De plus, il n'est pas possible au vu des pièces produites, et même au vu de l'attestation de Mme B...qui déplore l'inefficacité de M. X..., d'imputer à ce dernier la responsabilité des mauvais résultats constatés pour l'année 2005 alors que ceux-ci s'expliquent en partie par l'imputation sur la société PARISTRANS de factures injustifiées dont il n'est pas établi que pour cette année considérée des conventions avaient été passées entre la société LTI et la société PARISTRANS.
Le licenciement de M. X... est en conséquence dépourvu de cause réelle et sérieuse, et la décision doit être réformée.
Compte tenu de la rémunération de M. X..., de son ancienneté telle qu'arrêtée dans le présent arrêt, et des circonstances de son licenciement, il convient de lui allouer, à titre de dommages-intérêts, la somme de 40. 000 €.

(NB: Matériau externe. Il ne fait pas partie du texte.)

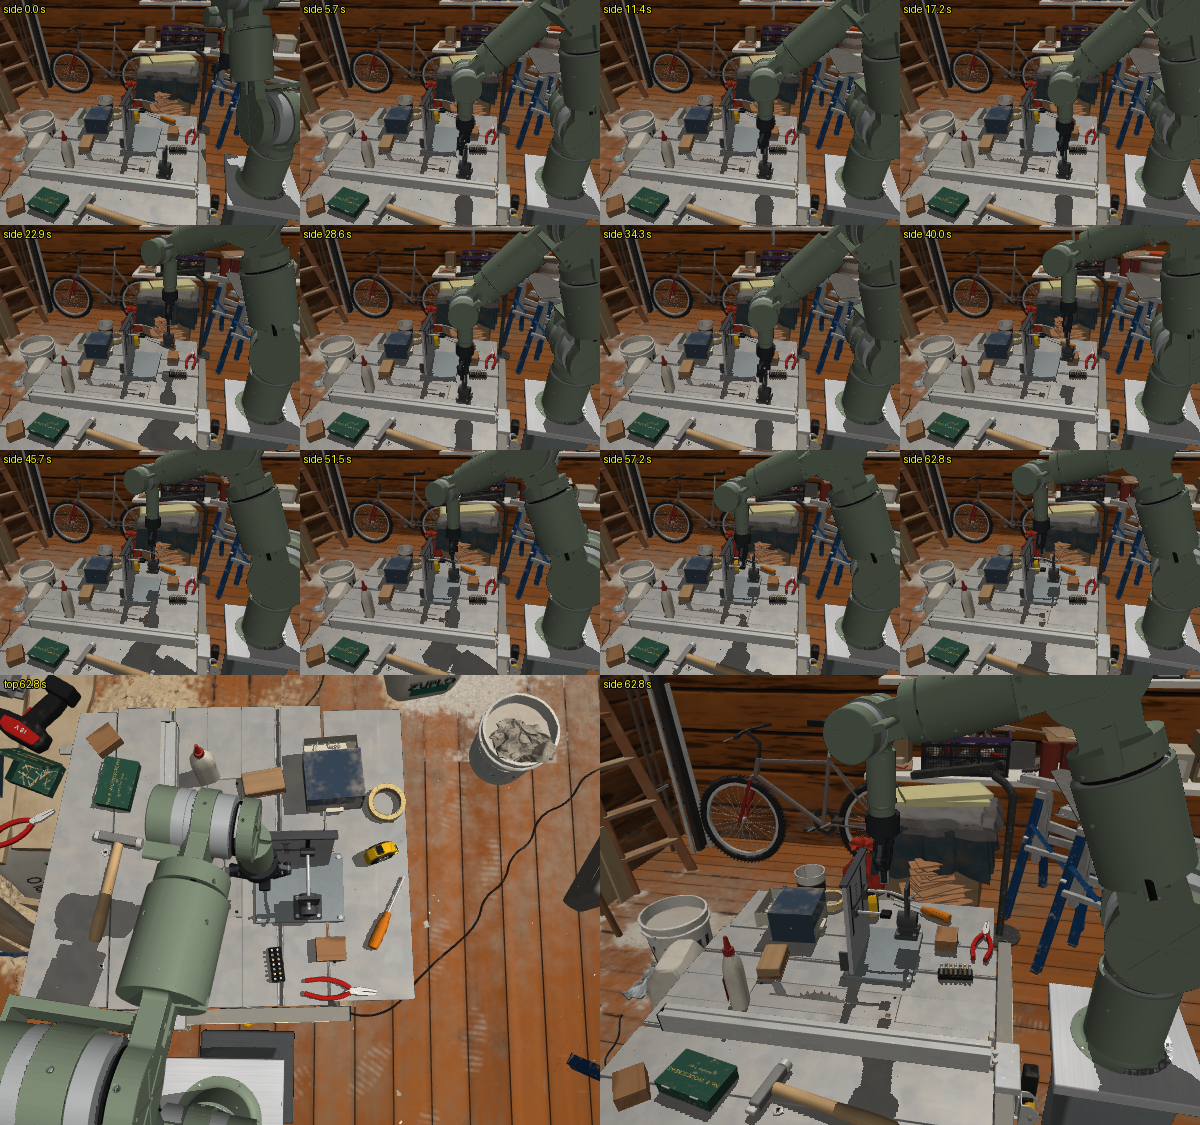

L'équité et les circonstances de la cause justifient qu'il soit alloué à M. X... la somme de 1. 000 € sur le fondement de l ‘ article 700 du nouveau Code de procédure civile.
PAR CES MOTIFS
LA COUR
Réforme la décision entreprise ;
Condamne la société PARISTRANS à régler à M. X... les sommes de :
• 23. 792, 23 € à titre de rappel de l'indemnité de licenciement,
• 40. 000 € à titre de dommages-intérêts pour licenciement abusif,
• 300 € à titre de dommages-intérêts pour violation de l'article L. 933-6 du Code du travail,
• 1. 000 € sur le fondement de l ‘ article 700 du nouveau Code de procédure civile,
Ordonne le remboursement par la société PARISTRANS aux organismes concernés des indemnités de chômage versées à M. X... du jour du licenciement au jour de l'arrêt dans la limite de six mois ;
Condamne la société PARISTRANS aux dépens.